Educando con amor

Los primeros siete años de vida de los niños son muy importantes para aplicar una disciplina positiva, donde los podamos guiar en su desarrollo de una manera firme pero respetuosa y afectiva.


El interés primordial de la crianza, consiste en que los niños adquieran una disciplina positiva y puedan lograr las metas del desarrollo humano (autoestima, autonomía, creatividad, felicidad, salud, solidaridad y espiritualidad). Los primeros siete años de vida son los más importantes para educar con amor, ya que es en esta época donde se define la formación de los hijos. Aquí te daremos algunas recomendaciones para que logres una disciplina positiva, evitando el autoritarismo y el maltrato, pero también la sumisión. Ambos extremos son malos, y como adultos debemos llegar a un equilibrio.

Consejos para una disciplina positiva

- No maltrates física ni emocionalmente. Esto dejará secuelas negativas y no enseñanzas.
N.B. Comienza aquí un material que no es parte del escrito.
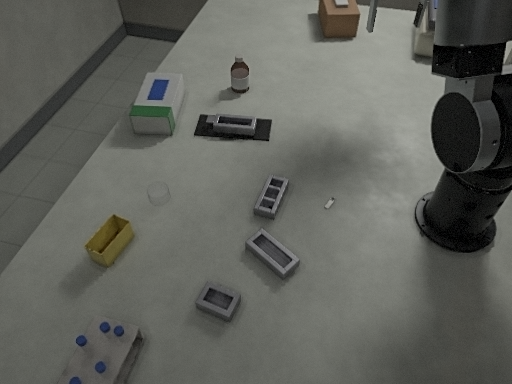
- Papá y mamá deben estar siempre de acuerdo y tener coherencia entre el decir y el hacer, ésto genera credibilidad en los niños.

- La mejor estrategia de enseñanza es el ejemplo.
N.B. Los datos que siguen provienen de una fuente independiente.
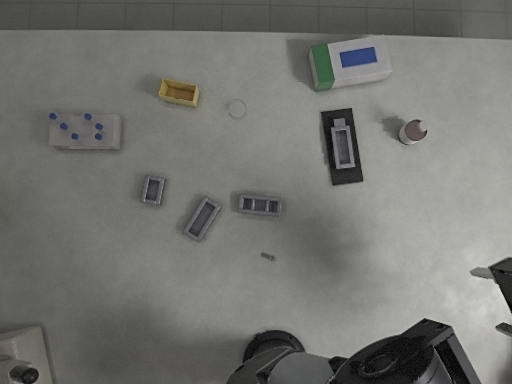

- Sé congruente cumpliendo lo que prometas.

- Evita insultar o etiquetarlos con adjetivos.

- Corrige la acción inadecuada y no desvirtúes al niño que la realiza. Por ejemplo: ¿Por qué eres hoy eres tan grosero, si eres muy educado?

- Algunas acciones no apropiadas pueden ser ignoradas para no retroalimentarlas, sin embargo, otras requieren una consecuencia o un castigo. Puedes acudir a una consulta de crianza con tu pediatra o psicólogo, quien te orientar en el proceso.
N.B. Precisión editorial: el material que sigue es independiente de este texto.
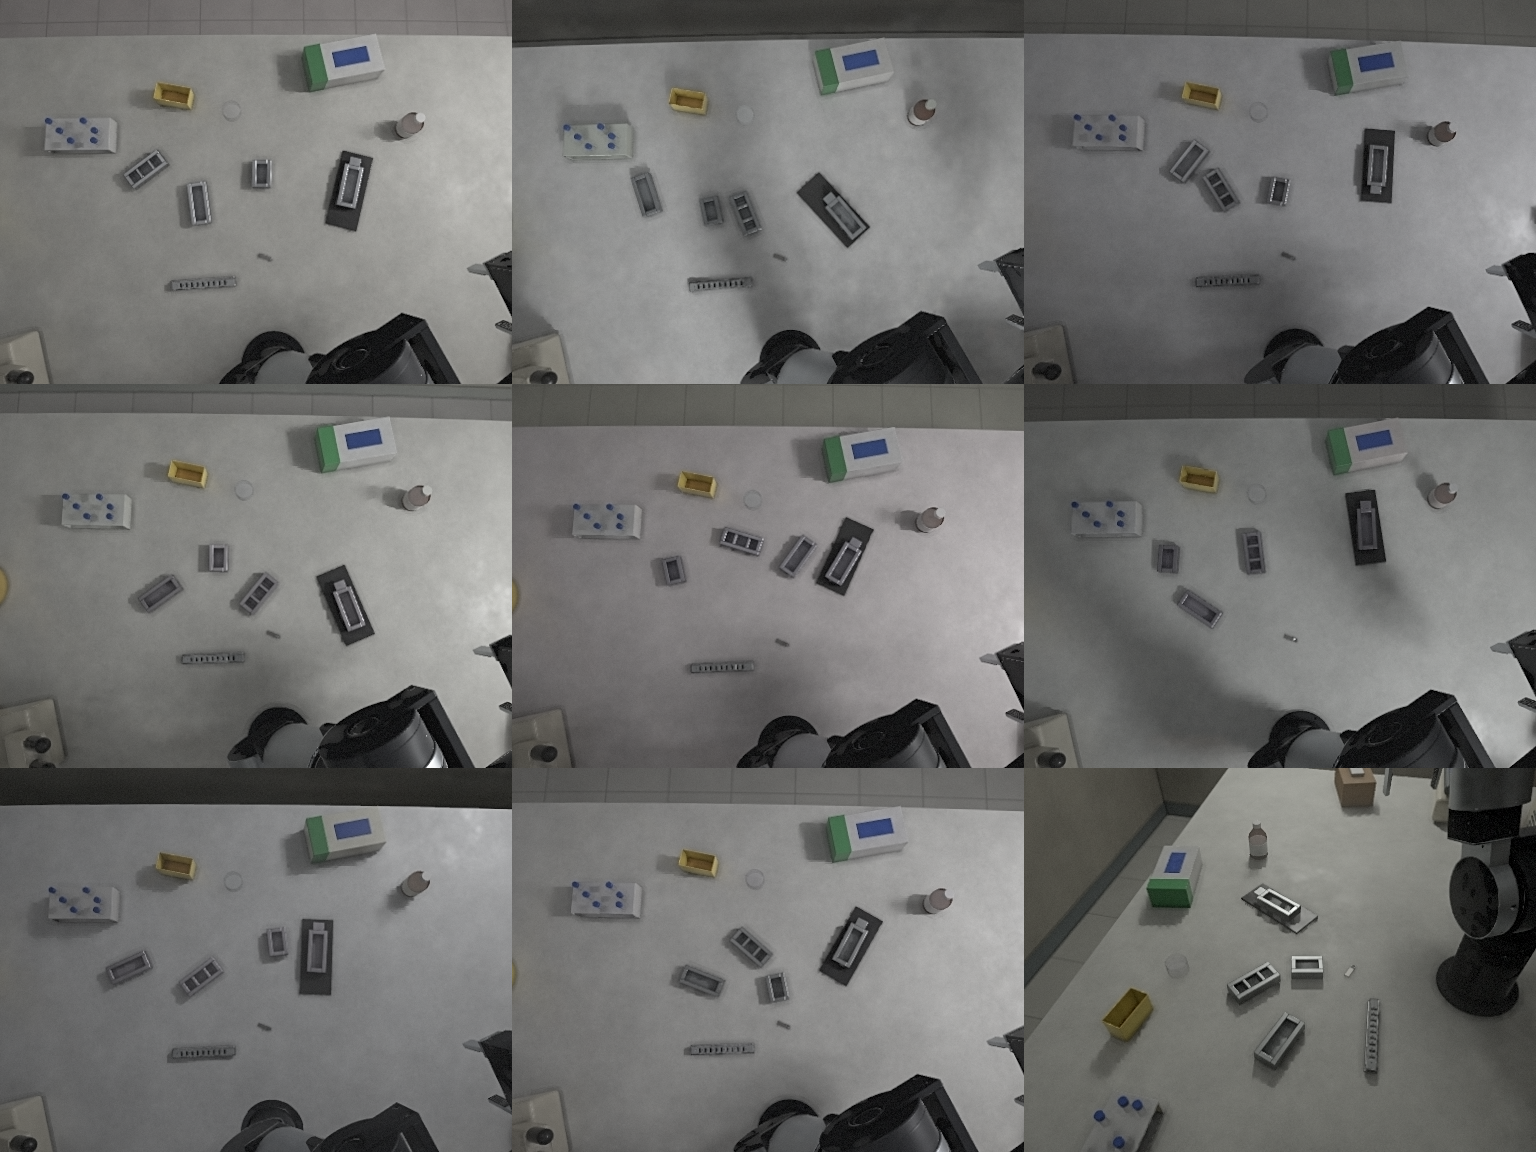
Para una disciplina positiva, concreta con tu pareja un manual de acuerdos para las acciones que requieran de retroalimentación. Este debe constar de tres partes: Comportamiento / Frase de abordaje sin adjetivos calificativos / consecuencia.

Dichos acuerdos deben realizarse en pareja, ser respetados y revisados con el tiempo, para así aprender de los errores y aplicar una disciplina con amor. “Dame los primeros 7 años de la vida de un niño o una niña y te diré el hombre o la mujer que será mañana”.